(from Parent Award UG3/UH3 TR002158) Chronic kidney disease is a public health problem affecting more than 30 million people in the US adult population, is the 9th leading cause of death, and accounts for ~27% of Medicare costs. Few drugs have been proven to slow the progression of kidney disease, lower mortality rates, or improve quality of life. New strategies targeting the early stages of these underlying diseases are fundamentally important to improve outcomes and patient care. To catalyze the development of drugs that are safe and effective for treating kidney diseases, during the UH3 phase we plan to fill a critical need to be able to model human kidney diseases and injury in vitro during preclinical drug development. This will be accomplished using a three-dimensional flow directed ?kidney-on-a-chip? microphysiological system populated with human kidney cells, which has been extensively validated with functional characterization of key component structures of the proximal tubule and the peritubular microvascular network. Our platforms allow for precise control of cellular composition, extracellular matrix, and vascular and tubular geometry and flow.

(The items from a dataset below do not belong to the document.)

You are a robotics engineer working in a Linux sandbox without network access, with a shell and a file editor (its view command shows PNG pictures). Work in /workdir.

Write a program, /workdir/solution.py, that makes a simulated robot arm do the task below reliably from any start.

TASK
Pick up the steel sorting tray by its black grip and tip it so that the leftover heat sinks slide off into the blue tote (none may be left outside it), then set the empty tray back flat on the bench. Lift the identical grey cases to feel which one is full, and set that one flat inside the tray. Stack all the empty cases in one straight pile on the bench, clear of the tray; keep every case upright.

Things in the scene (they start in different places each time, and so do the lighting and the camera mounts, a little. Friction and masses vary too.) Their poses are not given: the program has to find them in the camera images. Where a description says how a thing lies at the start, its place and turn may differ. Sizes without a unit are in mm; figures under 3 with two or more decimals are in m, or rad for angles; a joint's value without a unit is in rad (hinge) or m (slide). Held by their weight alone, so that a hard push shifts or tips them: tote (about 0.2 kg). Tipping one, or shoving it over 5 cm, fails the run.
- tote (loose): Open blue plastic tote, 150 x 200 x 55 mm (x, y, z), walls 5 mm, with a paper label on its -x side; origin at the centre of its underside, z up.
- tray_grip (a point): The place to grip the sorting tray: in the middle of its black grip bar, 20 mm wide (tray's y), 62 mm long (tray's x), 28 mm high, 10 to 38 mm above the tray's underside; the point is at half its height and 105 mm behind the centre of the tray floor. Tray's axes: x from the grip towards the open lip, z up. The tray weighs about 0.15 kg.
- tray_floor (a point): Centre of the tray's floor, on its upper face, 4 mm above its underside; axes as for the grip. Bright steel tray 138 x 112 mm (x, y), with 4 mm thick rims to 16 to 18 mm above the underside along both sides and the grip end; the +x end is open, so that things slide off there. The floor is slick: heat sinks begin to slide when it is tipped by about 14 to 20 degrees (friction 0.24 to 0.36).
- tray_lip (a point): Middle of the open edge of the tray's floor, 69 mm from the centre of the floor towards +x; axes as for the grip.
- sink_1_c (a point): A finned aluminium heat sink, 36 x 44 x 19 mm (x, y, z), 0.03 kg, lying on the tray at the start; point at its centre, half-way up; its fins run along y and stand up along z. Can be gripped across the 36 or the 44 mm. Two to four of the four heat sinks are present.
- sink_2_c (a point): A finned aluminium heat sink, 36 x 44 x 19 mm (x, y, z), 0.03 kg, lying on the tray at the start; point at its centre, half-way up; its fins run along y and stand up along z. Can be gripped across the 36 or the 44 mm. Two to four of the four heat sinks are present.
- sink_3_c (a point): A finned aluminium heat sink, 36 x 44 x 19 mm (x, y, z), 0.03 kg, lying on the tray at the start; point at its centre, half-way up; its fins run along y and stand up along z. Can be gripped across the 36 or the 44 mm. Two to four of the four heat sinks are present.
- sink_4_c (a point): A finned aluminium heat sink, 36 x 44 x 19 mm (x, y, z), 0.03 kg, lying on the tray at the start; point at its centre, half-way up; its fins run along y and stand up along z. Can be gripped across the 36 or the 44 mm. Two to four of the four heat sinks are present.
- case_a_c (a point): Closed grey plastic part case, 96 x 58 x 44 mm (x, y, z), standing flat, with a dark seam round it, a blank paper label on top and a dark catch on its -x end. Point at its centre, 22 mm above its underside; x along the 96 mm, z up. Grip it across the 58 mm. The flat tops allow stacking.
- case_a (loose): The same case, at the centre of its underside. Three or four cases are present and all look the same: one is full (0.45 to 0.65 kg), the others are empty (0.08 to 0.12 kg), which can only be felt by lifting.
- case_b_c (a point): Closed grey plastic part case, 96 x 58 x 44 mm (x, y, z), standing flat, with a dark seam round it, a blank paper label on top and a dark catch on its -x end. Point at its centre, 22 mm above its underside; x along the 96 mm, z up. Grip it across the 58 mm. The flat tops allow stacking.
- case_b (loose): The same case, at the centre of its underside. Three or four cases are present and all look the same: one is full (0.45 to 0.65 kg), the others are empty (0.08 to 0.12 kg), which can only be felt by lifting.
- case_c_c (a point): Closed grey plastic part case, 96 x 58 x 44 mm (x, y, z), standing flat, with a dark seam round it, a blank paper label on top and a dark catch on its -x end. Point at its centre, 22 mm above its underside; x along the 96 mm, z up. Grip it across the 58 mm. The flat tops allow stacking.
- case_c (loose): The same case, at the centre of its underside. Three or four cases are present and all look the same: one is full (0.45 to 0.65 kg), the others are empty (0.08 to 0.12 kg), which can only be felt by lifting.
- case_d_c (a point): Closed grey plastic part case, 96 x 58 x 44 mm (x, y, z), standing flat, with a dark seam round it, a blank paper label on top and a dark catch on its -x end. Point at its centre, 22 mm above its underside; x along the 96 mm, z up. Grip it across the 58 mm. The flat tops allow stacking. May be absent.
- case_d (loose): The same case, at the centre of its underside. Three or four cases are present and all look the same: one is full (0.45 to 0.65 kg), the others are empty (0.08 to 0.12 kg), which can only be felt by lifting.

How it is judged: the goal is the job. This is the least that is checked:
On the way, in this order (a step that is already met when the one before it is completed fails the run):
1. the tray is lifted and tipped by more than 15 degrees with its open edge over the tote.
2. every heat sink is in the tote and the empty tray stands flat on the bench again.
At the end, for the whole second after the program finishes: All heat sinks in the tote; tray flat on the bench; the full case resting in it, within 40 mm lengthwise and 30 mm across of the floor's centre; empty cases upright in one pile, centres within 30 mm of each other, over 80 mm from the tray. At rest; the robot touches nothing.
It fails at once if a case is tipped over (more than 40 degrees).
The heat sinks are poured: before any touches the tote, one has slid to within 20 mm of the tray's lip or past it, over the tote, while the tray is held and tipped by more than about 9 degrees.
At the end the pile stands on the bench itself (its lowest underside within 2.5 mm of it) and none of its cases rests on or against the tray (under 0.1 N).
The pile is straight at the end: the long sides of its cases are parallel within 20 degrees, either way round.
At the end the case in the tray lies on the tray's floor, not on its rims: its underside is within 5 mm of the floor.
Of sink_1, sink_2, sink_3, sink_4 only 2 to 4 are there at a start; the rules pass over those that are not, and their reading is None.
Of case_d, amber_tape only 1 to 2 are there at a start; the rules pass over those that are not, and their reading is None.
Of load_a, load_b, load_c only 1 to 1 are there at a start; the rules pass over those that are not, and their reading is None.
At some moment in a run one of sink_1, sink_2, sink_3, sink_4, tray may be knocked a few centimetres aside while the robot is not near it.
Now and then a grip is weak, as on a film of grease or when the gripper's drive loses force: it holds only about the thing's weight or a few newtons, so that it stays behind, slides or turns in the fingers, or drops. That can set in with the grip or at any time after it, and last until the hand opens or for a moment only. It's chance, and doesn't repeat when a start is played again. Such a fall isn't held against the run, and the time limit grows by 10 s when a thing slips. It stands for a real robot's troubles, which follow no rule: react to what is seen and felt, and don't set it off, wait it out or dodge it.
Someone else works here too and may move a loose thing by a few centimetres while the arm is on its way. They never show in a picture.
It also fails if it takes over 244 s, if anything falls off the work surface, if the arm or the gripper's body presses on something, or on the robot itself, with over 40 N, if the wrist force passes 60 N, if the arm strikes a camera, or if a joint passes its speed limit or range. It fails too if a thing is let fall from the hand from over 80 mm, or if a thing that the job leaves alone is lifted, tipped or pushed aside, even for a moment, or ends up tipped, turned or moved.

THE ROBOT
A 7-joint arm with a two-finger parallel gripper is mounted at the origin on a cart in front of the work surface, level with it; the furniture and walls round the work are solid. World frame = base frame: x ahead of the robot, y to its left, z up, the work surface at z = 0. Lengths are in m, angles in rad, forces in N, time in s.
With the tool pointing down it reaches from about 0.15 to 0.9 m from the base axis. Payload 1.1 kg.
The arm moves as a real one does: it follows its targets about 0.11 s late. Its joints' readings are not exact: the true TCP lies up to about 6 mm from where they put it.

We intend to fully accomplish all initially proposed UH3 Milestones and Specific Aim, as outlined in the original grant submission without revision or change:
Specific Aim : To demonstrate that multiple rare and monogenetic human kidney disease models in a microphysiological system have functional utility for understanding disease biology, assessing efficacy and toxicity of candidate drugs, and establishing a preclinical foundation that can inform clinical trial design. Milestone 1: Successfully demonstrate that novel candidate therapeutic drugs or biologics can significantly reduce the quantitative rate of cyst formation and/or improve ciliary function in a MPS human kidney model of polycystic kidney disease. Milestone 2: Successfully demonstrate that novel candidate therapeutic drugs or biologics can prevent the development of, or reduce the severity of, thrombotic microangiopathy in a MPS human kidney model. Milestone 3: Successfully demonstrate that novel candidate therapeutic drugs or biologics can quantitatively reduce the severity of aristolochic acid induced kidney damage in a MPS human kidney model. Milestone 4: Successfully demonstrate that novel candidate therapeutic drugs or biologics can reduce the effects of homozygous APO-L1 risk alleles on the development of kidney injury in a MPS human kidney model. Milestone 5: Cross validate MPS disease model endpoints from Milestones 1-4 with clinical endpoints. Milestone 6: Establish translatable pharmacodynamics with target engagement biomarkers from the MPS disease models in Milestones 1-4. Our investigative team has already proven to be highly productive and successful in establishing the utility of the ?human kidney on a chip?, with field-leading expertise needed to address the required technical and experimental challenges.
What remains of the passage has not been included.